Counterparts
- Author: Gonzalo Lira
- Publication date: January 5, 1998
- ISBN: 978-0515124293

= Counterparts (Lira novel) =

1998 novel by Gonzalo Lira

Counterparts is a 1998 American spy thriller novel written by Gonzalo Lira. Shortly after he graduated from Dartmouth College in October 1996, at age 28, Lira received a million dollar advance from G. P. Putnam's Sons. The unsolicited manuscript for Counterparts had been pulled from a slush pile by a literary agent and forwarded to editors at Putnam.

==Reception==
Kirkus Reviews called it a "Dizzyingly sophisticated debut spy thriller, character-driven with big splashy action sequences".

Publishers Weekly praised the first 3/4ths of the book, for its pace, plot, and characters. They offer criticism to the later part of the book, for the abrupt change of personality for some of the major characters.

For Newsday, Jane Goldman wrote that it was "far-fetched and heartless... as arrogant and clever as its hero".

Ann Helmuth of the Orlando Sentinel panned the book, finding the plot "muddled and confused".

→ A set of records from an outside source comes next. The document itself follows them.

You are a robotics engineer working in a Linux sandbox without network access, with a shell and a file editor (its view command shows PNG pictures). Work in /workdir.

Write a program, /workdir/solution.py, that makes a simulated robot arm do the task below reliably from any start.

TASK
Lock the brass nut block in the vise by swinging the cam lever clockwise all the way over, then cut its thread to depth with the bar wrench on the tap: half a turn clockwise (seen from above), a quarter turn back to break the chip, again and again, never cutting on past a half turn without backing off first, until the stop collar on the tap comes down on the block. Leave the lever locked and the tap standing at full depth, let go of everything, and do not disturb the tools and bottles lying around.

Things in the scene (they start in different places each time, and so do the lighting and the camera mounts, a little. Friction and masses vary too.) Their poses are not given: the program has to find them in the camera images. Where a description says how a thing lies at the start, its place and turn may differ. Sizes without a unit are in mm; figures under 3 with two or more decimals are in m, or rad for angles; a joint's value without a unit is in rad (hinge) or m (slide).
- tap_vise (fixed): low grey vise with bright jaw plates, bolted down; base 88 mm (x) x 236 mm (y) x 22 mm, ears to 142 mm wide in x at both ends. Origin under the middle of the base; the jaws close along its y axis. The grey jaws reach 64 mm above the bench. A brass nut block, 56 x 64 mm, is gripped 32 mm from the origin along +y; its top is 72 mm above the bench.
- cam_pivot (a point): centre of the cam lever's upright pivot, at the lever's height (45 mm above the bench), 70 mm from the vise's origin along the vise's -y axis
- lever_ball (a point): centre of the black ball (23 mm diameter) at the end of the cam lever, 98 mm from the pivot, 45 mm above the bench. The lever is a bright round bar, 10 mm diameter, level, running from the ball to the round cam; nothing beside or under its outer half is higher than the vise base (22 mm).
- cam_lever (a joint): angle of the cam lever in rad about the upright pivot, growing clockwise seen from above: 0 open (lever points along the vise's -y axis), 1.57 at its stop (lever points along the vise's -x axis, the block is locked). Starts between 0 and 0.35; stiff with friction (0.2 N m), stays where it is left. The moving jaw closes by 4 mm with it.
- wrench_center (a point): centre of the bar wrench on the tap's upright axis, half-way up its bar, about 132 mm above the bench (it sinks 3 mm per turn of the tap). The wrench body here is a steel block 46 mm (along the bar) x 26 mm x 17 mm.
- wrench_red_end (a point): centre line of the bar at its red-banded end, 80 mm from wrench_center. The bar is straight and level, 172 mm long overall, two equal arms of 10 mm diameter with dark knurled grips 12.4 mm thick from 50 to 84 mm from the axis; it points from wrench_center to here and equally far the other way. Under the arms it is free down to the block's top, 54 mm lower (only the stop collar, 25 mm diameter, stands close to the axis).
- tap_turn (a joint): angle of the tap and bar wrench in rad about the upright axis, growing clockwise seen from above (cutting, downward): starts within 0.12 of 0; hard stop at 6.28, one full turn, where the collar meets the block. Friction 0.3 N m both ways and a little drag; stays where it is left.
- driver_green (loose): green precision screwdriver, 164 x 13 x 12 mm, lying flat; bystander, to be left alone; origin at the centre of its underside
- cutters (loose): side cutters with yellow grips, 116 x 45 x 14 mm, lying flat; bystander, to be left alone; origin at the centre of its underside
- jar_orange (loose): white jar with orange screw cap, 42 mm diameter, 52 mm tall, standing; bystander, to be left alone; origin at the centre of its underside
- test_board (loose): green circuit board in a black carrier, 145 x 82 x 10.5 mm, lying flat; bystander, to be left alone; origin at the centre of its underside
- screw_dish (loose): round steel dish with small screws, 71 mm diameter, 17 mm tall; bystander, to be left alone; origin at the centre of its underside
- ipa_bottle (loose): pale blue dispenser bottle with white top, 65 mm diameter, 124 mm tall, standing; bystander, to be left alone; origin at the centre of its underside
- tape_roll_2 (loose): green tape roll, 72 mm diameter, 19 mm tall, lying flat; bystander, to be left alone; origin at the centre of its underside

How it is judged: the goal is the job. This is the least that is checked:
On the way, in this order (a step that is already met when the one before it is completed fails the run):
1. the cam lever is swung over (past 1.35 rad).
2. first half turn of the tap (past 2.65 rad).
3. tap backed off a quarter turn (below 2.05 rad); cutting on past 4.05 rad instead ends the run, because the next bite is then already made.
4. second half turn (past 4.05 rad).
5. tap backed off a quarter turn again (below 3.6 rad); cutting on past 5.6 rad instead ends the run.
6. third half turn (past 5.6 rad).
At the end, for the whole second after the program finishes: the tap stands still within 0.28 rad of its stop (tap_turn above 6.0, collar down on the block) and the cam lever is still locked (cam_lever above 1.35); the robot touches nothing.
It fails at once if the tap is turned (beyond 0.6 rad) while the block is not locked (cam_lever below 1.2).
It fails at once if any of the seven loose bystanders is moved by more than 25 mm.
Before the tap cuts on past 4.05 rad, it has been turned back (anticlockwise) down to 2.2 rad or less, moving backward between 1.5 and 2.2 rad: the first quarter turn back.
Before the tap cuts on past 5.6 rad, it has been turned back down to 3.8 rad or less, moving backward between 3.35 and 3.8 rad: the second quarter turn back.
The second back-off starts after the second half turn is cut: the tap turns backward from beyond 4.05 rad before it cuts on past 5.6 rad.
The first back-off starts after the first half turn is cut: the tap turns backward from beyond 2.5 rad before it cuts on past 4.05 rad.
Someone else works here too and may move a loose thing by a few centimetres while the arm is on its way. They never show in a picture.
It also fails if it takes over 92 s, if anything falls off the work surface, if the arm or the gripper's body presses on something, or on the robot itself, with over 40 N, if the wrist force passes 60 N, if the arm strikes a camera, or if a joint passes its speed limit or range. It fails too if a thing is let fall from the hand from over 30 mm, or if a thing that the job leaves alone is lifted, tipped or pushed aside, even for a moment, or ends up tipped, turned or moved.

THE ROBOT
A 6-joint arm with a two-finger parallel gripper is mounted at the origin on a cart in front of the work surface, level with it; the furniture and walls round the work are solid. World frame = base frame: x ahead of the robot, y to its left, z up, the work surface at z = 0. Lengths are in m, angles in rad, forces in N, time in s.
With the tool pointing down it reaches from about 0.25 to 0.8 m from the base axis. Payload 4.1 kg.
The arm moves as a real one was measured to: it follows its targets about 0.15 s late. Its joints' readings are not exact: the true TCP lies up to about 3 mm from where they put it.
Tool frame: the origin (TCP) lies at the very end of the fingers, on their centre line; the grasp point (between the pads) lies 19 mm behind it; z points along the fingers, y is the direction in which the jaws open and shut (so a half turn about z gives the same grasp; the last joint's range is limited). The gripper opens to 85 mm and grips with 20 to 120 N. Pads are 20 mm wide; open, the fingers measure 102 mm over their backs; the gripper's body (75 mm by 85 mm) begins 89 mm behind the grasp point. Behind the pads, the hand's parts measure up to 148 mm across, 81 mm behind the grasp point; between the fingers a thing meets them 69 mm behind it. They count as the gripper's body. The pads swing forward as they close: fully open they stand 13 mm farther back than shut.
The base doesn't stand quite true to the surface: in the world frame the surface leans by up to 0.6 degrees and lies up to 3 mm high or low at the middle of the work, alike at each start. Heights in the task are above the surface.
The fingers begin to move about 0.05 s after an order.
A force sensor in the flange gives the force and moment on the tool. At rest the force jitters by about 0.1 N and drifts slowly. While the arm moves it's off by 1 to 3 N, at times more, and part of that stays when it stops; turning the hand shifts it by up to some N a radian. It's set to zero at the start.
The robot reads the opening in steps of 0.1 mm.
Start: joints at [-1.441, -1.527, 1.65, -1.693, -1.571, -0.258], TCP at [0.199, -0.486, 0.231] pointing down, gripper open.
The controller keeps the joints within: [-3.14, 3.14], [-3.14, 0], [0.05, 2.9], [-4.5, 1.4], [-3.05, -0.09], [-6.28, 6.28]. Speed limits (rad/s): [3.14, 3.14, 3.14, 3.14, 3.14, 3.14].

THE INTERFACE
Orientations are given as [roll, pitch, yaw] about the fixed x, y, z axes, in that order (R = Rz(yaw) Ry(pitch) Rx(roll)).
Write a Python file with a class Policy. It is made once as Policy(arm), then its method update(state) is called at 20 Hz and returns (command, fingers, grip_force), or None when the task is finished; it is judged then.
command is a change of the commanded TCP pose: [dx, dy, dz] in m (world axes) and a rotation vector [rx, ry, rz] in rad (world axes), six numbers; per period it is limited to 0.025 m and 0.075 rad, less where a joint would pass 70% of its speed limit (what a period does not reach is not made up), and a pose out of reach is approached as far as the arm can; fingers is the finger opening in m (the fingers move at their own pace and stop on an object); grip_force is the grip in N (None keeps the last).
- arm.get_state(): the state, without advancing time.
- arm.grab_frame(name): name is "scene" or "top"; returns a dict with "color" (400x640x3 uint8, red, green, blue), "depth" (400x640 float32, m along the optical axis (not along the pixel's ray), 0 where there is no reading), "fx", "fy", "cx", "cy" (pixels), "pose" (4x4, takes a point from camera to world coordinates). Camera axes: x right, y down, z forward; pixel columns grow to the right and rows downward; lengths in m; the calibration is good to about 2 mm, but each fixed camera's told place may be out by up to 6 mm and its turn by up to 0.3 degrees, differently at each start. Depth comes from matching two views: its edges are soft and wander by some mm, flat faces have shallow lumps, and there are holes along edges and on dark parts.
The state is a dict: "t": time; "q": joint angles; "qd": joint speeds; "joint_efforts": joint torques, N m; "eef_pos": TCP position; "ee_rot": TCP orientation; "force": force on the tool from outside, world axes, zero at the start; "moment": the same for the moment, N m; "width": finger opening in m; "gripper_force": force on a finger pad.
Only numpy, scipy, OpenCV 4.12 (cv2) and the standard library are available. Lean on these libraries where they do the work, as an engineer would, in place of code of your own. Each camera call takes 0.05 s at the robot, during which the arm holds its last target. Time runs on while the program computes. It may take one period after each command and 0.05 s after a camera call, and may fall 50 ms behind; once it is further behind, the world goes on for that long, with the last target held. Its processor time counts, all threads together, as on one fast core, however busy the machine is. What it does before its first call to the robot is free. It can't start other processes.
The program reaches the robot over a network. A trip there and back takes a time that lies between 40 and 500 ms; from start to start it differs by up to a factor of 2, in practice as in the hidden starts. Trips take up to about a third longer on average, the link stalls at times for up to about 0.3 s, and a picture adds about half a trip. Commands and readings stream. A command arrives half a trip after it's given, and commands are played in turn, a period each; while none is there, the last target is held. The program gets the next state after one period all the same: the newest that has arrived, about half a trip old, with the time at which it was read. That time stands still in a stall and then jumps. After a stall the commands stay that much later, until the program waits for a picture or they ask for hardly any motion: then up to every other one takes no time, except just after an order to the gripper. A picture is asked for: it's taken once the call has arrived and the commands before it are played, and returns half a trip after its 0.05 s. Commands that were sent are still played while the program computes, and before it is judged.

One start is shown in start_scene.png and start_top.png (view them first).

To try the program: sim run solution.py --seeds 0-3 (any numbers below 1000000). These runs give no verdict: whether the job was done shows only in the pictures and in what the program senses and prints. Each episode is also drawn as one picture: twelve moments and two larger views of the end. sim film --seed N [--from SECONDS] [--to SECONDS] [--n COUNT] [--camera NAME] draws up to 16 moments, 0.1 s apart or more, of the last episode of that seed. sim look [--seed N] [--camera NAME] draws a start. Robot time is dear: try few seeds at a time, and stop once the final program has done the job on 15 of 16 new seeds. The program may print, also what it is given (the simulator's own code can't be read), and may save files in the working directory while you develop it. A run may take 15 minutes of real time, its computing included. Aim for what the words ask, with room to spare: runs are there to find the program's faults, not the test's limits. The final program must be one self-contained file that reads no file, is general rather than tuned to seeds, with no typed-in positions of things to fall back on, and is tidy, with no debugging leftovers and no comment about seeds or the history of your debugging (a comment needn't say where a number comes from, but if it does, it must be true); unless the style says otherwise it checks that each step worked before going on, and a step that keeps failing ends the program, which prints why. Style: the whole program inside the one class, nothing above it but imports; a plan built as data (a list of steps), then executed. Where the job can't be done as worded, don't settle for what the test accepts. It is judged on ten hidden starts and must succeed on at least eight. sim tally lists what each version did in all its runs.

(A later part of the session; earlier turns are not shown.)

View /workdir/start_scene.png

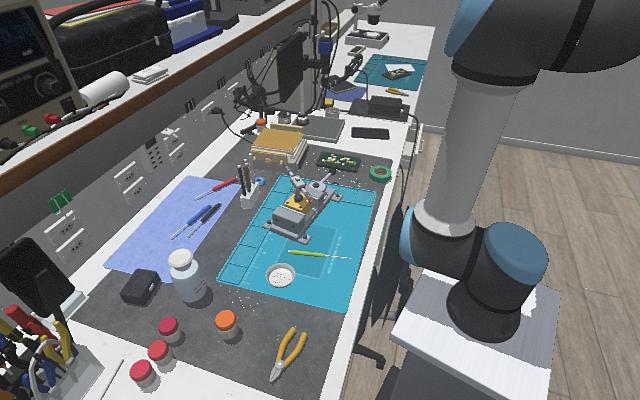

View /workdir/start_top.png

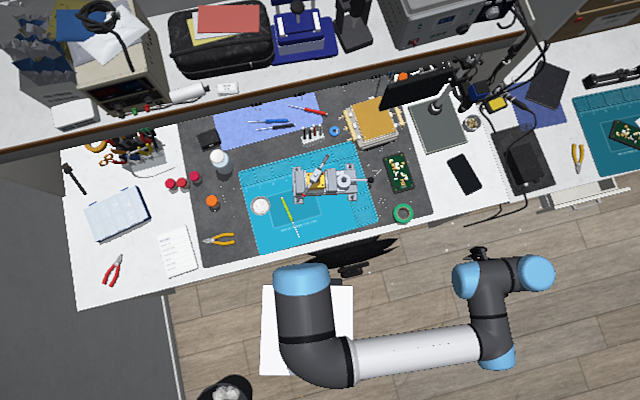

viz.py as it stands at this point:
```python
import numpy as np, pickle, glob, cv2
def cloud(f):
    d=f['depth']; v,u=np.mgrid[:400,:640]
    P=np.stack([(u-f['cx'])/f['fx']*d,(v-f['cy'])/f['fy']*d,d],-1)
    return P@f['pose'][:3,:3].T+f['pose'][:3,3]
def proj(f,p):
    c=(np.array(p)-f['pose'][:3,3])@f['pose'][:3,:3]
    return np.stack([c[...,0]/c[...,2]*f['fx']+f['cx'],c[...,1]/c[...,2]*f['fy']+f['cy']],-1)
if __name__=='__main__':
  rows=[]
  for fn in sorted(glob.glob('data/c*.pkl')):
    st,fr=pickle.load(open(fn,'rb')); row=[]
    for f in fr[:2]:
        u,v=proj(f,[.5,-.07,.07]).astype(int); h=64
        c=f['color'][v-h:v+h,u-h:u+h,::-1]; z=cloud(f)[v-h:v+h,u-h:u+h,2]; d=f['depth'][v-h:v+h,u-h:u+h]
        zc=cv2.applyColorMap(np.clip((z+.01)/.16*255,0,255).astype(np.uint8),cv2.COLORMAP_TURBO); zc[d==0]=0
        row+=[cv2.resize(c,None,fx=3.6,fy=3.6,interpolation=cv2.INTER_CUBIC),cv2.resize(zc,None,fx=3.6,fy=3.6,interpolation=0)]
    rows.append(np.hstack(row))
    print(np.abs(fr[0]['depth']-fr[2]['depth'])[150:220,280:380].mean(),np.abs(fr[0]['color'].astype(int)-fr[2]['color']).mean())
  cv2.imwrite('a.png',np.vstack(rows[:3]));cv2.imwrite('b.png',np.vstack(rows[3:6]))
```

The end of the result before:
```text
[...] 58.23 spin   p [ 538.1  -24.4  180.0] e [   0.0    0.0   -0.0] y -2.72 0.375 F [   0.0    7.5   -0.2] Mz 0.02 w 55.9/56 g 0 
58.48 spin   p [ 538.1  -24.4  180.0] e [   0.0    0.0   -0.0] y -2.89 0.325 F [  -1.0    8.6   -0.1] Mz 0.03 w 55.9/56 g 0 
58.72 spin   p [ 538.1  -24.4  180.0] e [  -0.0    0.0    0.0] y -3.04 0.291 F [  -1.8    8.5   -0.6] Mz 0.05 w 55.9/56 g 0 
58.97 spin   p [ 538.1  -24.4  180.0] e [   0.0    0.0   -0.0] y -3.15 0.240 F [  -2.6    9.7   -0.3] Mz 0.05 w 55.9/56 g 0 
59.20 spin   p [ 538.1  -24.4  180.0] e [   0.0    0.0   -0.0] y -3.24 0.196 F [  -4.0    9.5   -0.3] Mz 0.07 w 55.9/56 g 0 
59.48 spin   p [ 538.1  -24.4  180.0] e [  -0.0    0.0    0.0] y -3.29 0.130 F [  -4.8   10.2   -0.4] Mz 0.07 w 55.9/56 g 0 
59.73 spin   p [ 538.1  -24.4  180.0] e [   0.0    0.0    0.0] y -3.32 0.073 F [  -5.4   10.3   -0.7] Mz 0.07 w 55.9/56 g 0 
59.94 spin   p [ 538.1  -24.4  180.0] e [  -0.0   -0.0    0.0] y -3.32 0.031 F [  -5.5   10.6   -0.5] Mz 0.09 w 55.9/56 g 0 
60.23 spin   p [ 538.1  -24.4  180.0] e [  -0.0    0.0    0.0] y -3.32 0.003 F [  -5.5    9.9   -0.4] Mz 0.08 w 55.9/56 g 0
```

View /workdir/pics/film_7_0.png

Patricia Holt, in The San Francisco Examiner, identified it as following a trend in mainstream commercial publishing of replacing what would conventionally be a male character with a female one. She wrote that Margaret, the female character in Counterparts, was a "tough gal" archetype, "something like a cross between June Cleaver and Arnold Schwarzenegger".